Worlds Unlimited (formerly 'Large World Fits All')

What was 'Large World Fits All'v2 is now Worlds Unlimited.

Basically in BETA until the Random Map Size bug is fixed by Firaxis. In the meantime, I have some other features I'd like to add, and some aesthetics to tweak. If anyone has anything they'd like to add, change or improve, now's the time to let me know!

Cheers & enjoy!
 
Cool skweetis! I'll take a look at it later.

Here's a few ideas for you:

Try to place civilizations according to their culture group, for instances Middle-eastern civs are placed near each other, etc. This includes city states if possible.

Luxury resources could also be given a preference, for instances Wine near mediterranean civs, Ivory near middle-eastern, Silk near Asian, etc.

Add an option to make a few mountain chains to make for more interesting maps.
 
Culture grouping I would definitely like to refine, I will see what I can do.

As for the mountain ranges, I'm not impressed either... Beta 2 should be available soon ;). I figured out last night that I omitted a section of code by accident, as tectonic islands aren't showing up either! So I'm resolving that at the moment.

Im also going to get the terrrain and features to have a little more distinct regionally, seems kind of scattered to my eye.

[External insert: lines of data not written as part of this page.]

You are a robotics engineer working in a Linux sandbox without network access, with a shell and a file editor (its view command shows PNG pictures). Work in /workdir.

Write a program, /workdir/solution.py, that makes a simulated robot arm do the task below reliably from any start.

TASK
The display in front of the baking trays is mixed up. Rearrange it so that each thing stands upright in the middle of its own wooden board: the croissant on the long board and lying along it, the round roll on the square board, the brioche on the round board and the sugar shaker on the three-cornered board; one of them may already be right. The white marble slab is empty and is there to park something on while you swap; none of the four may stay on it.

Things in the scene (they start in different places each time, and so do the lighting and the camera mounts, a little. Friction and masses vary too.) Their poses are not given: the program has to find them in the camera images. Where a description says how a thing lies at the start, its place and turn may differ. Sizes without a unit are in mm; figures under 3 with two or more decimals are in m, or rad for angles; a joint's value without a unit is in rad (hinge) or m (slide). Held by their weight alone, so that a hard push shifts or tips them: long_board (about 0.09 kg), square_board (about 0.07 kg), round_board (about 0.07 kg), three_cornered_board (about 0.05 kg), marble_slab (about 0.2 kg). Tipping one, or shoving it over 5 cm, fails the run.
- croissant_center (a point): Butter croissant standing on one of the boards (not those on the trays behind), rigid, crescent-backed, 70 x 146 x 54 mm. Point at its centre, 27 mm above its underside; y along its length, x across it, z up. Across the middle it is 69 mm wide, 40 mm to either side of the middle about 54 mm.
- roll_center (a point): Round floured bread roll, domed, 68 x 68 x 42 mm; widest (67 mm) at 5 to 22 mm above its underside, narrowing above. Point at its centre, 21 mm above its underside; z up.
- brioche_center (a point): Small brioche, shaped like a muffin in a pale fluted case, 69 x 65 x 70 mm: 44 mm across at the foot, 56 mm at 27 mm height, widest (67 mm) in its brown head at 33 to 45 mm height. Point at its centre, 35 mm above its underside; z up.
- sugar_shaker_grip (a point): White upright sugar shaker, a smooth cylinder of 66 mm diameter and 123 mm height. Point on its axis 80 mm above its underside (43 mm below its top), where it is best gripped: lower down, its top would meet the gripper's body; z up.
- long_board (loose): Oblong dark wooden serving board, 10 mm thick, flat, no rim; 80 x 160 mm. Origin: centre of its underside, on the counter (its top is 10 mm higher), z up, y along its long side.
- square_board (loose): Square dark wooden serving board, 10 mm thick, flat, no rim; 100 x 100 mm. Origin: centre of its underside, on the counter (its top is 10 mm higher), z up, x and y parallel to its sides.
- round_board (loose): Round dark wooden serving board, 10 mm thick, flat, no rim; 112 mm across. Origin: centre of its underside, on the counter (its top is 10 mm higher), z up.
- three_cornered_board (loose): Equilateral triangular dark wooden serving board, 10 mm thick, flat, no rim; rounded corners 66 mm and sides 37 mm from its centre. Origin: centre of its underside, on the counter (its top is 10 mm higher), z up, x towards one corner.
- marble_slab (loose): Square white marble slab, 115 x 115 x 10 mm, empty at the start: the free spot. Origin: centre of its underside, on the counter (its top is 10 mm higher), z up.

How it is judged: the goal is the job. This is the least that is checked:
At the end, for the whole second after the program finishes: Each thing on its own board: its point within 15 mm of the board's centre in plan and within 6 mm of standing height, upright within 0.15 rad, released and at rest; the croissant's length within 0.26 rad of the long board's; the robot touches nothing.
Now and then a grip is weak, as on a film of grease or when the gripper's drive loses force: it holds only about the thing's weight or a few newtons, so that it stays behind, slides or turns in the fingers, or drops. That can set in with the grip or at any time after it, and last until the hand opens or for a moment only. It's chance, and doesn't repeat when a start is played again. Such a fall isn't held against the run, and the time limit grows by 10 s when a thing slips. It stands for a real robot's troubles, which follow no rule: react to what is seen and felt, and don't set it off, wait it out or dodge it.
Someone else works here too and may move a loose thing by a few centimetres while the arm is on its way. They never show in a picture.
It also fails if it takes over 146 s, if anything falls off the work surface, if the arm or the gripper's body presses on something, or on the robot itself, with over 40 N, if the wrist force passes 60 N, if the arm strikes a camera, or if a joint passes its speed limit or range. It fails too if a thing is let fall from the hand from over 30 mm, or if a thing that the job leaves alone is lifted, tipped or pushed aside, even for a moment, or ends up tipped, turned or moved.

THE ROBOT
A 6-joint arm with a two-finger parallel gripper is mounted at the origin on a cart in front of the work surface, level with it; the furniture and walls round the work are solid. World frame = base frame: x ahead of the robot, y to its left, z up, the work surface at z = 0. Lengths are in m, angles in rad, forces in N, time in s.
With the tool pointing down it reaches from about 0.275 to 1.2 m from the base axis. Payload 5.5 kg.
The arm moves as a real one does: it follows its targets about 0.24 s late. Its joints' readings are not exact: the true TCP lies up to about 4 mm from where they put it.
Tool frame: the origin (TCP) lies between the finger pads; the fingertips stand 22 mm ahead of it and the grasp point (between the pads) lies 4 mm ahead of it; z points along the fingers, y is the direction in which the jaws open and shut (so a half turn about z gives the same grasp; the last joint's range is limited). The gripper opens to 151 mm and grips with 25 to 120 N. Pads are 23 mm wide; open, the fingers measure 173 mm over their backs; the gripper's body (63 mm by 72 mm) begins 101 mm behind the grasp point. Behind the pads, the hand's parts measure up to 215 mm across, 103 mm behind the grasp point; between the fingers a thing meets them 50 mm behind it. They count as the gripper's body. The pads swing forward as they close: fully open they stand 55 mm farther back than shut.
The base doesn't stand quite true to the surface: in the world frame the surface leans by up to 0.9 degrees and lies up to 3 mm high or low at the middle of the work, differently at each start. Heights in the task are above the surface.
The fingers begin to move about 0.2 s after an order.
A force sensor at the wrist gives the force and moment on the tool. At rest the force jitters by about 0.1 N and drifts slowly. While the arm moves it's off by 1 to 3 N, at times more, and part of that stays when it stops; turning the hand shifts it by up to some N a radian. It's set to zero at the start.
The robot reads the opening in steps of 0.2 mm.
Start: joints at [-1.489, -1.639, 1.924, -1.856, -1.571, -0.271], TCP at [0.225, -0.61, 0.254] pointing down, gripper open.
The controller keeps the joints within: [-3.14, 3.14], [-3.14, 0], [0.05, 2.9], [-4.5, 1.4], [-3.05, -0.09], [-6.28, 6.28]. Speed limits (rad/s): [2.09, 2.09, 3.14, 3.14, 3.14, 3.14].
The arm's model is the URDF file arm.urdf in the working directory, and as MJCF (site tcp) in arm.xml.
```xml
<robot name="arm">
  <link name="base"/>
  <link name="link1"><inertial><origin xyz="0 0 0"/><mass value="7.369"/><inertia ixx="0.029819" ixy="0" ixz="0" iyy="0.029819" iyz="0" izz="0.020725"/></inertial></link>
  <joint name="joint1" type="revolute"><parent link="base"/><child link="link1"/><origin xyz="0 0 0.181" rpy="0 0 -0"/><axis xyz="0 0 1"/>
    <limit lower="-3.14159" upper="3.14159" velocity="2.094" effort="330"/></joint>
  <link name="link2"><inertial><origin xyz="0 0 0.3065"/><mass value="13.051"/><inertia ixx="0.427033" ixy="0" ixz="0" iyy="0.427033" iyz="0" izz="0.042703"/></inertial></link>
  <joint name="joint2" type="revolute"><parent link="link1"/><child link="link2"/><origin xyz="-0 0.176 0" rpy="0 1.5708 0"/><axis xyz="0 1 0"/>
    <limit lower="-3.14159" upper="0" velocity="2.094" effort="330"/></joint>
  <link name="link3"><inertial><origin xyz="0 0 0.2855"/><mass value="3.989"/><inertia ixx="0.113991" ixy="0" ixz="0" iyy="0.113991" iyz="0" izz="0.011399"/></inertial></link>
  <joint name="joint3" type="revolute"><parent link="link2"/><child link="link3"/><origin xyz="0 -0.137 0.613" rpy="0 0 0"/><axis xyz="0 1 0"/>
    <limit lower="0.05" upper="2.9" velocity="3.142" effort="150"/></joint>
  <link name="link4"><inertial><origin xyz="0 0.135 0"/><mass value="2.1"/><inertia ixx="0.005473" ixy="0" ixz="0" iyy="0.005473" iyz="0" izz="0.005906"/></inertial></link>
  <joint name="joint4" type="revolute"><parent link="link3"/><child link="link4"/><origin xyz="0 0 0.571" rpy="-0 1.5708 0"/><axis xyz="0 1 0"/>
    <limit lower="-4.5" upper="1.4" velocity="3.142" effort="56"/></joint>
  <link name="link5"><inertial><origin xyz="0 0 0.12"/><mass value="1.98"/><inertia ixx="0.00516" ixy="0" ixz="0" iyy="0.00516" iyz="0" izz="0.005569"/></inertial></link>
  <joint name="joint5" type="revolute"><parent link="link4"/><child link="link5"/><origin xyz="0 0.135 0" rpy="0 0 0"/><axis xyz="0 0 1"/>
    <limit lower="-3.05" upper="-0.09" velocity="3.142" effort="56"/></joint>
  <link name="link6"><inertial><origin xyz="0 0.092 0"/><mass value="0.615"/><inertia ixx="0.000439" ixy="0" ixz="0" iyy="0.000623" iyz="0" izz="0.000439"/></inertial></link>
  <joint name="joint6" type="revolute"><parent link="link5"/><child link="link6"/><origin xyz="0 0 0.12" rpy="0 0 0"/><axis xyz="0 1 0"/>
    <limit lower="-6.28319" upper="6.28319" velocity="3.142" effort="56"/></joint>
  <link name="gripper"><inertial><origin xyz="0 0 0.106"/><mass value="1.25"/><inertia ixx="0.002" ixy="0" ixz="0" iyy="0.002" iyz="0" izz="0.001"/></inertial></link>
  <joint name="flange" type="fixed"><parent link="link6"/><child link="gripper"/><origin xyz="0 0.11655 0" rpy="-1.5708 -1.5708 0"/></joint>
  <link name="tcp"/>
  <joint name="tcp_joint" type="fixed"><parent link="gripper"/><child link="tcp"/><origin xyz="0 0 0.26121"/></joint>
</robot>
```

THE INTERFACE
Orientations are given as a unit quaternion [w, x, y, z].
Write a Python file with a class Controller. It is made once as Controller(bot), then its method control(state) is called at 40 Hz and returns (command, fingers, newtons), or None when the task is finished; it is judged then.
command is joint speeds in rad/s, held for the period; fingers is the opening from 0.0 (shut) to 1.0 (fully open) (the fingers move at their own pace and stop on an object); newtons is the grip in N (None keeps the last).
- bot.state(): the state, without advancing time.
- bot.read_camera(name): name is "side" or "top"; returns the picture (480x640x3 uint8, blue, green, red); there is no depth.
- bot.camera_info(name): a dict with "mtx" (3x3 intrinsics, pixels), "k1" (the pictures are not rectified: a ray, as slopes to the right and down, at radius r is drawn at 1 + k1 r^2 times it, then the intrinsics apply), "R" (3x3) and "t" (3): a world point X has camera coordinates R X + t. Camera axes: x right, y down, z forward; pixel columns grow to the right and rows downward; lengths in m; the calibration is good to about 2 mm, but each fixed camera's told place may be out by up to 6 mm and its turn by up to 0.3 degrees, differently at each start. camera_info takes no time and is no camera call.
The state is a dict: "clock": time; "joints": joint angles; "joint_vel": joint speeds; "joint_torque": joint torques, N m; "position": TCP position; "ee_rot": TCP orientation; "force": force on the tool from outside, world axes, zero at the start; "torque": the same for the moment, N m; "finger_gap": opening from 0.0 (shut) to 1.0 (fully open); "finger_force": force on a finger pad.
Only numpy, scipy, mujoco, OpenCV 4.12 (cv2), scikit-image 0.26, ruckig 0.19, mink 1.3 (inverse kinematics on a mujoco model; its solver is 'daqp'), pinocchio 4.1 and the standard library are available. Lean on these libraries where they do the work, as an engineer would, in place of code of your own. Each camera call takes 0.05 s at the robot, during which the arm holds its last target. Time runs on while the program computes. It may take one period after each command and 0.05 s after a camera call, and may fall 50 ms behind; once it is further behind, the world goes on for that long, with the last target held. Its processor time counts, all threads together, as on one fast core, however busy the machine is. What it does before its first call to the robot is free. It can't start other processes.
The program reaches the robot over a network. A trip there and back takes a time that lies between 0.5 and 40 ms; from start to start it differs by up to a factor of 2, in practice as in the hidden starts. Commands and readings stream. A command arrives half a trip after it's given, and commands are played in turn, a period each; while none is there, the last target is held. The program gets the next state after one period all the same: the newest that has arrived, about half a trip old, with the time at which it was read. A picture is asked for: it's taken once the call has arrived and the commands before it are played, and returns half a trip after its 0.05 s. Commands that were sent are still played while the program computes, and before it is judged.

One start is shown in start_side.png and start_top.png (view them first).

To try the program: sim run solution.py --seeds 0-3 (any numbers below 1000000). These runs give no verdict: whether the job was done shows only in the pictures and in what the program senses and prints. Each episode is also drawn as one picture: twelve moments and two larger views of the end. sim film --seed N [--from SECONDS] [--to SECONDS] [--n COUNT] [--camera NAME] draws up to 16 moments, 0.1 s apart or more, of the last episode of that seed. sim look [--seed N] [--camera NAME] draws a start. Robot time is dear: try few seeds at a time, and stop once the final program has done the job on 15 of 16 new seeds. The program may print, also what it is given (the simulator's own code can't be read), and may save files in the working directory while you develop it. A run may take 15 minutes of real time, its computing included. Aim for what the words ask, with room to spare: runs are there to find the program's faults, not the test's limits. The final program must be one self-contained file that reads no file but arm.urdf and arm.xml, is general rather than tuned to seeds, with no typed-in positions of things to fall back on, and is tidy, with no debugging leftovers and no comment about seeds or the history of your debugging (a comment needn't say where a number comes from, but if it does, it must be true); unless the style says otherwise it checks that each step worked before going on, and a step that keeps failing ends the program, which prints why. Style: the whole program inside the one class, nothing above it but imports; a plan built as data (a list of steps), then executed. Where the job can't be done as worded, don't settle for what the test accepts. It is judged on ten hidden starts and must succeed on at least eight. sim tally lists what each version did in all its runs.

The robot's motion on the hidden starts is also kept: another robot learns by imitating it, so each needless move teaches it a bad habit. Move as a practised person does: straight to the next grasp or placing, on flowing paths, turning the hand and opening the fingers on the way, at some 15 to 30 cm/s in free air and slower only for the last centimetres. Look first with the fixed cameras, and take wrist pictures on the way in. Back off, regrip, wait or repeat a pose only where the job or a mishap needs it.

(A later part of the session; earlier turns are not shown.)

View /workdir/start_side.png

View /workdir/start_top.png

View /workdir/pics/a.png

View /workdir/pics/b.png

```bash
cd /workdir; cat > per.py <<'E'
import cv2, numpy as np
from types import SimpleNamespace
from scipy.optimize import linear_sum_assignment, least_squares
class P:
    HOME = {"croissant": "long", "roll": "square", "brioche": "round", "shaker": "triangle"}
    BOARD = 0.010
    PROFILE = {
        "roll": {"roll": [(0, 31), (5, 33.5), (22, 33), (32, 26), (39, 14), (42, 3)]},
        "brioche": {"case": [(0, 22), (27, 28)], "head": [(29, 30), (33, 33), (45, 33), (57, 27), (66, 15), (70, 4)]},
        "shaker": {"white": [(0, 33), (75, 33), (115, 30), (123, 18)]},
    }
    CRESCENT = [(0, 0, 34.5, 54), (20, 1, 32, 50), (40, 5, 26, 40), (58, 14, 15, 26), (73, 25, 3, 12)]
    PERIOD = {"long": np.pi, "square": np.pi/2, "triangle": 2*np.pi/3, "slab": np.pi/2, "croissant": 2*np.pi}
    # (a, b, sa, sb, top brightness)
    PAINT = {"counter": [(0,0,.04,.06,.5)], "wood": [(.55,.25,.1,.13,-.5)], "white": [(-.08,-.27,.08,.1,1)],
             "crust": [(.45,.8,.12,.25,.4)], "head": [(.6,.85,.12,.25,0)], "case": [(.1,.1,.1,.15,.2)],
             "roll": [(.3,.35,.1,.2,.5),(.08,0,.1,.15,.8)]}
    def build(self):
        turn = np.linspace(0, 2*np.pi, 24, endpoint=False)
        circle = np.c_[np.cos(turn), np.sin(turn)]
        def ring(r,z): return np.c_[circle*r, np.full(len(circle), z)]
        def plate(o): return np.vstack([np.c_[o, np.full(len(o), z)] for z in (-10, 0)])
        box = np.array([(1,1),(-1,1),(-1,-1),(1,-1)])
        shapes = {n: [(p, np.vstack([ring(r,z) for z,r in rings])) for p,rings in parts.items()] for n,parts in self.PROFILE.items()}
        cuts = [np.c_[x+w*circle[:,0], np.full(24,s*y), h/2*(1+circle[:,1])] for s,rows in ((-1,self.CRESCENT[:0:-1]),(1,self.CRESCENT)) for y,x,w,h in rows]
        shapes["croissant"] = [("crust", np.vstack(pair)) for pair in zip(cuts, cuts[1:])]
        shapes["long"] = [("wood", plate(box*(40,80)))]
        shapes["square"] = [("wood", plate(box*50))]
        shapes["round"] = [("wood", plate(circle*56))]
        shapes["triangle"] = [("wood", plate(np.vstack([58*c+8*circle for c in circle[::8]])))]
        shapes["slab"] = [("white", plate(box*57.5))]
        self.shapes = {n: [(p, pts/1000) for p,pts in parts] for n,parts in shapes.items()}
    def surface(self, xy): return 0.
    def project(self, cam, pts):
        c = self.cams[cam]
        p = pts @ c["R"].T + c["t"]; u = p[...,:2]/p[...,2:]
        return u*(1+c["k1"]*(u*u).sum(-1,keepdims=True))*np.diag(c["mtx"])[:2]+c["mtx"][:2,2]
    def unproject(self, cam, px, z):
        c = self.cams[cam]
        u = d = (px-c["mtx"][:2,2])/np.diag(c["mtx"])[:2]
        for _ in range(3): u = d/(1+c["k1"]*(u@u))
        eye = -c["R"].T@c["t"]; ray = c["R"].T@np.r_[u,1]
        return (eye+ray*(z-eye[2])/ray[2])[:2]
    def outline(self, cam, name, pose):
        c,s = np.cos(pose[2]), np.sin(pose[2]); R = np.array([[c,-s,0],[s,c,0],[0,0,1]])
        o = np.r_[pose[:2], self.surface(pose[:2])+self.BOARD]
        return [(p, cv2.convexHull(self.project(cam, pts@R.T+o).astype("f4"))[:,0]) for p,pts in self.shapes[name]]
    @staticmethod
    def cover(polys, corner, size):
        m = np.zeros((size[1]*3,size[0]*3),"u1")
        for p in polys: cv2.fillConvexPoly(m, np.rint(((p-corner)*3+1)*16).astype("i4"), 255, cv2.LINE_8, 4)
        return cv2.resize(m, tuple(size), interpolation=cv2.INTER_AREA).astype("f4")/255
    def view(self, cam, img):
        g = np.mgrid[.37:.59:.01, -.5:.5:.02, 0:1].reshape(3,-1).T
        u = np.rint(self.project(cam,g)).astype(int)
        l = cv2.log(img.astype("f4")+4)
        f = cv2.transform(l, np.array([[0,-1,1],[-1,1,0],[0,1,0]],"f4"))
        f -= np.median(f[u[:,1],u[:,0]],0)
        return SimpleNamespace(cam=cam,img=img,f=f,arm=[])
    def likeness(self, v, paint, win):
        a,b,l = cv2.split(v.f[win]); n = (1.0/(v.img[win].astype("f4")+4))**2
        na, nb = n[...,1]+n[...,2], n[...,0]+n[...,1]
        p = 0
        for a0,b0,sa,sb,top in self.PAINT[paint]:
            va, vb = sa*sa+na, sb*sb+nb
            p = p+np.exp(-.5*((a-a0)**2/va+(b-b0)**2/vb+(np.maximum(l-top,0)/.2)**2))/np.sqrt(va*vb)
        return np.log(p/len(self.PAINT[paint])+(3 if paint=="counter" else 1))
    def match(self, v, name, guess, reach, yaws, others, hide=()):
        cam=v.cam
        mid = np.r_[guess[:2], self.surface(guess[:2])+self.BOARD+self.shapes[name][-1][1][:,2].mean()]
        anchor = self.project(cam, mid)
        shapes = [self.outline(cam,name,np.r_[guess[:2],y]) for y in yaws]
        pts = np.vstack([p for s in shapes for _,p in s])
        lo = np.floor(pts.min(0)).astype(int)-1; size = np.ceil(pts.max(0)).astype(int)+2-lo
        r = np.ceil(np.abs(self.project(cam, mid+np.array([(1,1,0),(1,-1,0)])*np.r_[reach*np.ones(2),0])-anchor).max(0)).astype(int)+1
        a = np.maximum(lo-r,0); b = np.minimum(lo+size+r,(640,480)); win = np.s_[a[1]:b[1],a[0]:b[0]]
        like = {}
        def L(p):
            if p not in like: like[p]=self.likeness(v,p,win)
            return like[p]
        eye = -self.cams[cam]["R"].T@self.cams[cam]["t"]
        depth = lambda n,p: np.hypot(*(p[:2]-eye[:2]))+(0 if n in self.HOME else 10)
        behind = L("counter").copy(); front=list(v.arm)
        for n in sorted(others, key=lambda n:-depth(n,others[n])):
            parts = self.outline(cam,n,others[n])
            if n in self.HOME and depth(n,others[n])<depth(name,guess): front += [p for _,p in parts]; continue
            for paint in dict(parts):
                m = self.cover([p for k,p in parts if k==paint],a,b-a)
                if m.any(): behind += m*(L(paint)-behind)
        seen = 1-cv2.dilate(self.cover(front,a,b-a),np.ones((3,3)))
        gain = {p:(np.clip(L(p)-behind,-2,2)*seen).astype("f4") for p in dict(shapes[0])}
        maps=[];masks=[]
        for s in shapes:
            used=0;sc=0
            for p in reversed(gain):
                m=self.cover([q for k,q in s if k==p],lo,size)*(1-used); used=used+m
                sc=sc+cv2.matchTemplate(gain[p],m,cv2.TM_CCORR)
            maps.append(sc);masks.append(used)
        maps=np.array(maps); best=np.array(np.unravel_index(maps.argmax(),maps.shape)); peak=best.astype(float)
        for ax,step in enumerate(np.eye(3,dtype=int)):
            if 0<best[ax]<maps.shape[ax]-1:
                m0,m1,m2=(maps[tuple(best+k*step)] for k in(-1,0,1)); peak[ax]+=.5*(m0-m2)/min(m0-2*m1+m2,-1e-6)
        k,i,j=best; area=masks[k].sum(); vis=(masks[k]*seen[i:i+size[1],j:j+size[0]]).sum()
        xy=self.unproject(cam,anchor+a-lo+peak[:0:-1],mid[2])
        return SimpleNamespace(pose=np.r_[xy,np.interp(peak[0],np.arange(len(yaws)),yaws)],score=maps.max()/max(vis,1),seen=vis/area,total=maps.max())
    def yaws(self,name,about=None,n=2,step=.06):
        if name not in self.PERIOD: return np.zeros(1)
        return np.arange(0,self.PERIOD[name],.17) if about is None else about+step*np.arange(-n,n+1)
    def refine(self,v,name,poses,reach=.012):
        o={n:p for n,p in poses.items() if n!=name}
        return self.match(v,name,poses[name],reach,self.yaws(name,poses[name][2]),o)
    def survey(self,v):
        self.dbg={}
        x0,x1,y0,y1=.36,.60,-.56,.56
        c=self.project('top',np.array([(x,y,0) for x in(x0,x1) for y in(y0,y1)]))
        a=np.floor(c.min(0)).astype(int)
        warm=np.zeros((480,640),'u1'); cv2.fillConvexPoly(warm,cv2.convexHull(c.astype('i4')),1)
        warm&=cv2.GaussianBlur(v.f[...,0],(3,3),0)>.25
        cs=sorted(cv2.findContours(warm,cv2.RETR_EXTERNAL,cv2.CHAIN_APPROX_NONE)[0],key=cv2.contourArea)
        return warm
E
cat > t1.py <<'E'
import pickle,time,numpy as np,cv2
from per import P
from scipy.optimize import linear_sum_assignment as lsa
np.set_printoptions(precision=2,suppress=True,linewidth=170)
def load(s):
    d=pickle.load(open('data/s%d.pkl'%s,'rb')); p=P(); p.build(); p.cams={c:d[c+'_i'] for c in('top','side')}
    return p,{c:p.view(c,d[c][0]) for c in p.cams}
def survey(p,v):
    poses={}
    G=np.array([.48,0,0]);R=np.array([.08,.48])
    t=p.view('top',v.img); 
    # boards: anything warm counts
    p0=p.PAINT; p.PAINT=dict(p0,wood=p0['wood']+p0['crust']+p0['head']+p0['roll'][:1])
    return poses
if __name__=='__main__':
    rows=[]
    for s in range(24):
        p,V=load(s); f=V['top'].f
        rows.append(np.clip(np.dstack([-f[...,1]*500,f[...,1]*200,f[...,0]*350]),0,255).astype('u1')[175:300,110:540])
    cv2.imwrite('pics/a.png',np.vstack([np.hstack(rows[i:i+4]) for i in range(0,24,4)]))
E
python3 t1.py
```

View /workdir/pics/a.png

Tweaks and balances are what I'm focusing on now that the code is *mostly*functional.

Cheers for the feedback!
 
Now Available:

BETA.2.:.Updates & Corrections -23NOV2010
* Included ReadMe-WorldsUnltd.txt
* Implemented Tectonic Islands
* Reorganised code to correct Mountain ranges issues
* Tweaked Fractal, TerrainGenerator and Feature Generator values.
* NEW Custom Option [Mountain Peaks] that adjusts the 'extra_mountains' var. Choices are:
"Normal", "Extra Peaks"(Default), "Abundant Peaks", "I'm a Shirpa, take me home!"
 
I like the clarity of the Land Adjust options, how you provide an estimation of starting cities per civ. I might adopt that. I'm unclear, though, on why you are reducing the number of map sizes to three instead of six. Why not keep the original six sizes as they were? If a person wants to play Small, they can select Small. I don't see why they should be barred from playing Standard or Tiny.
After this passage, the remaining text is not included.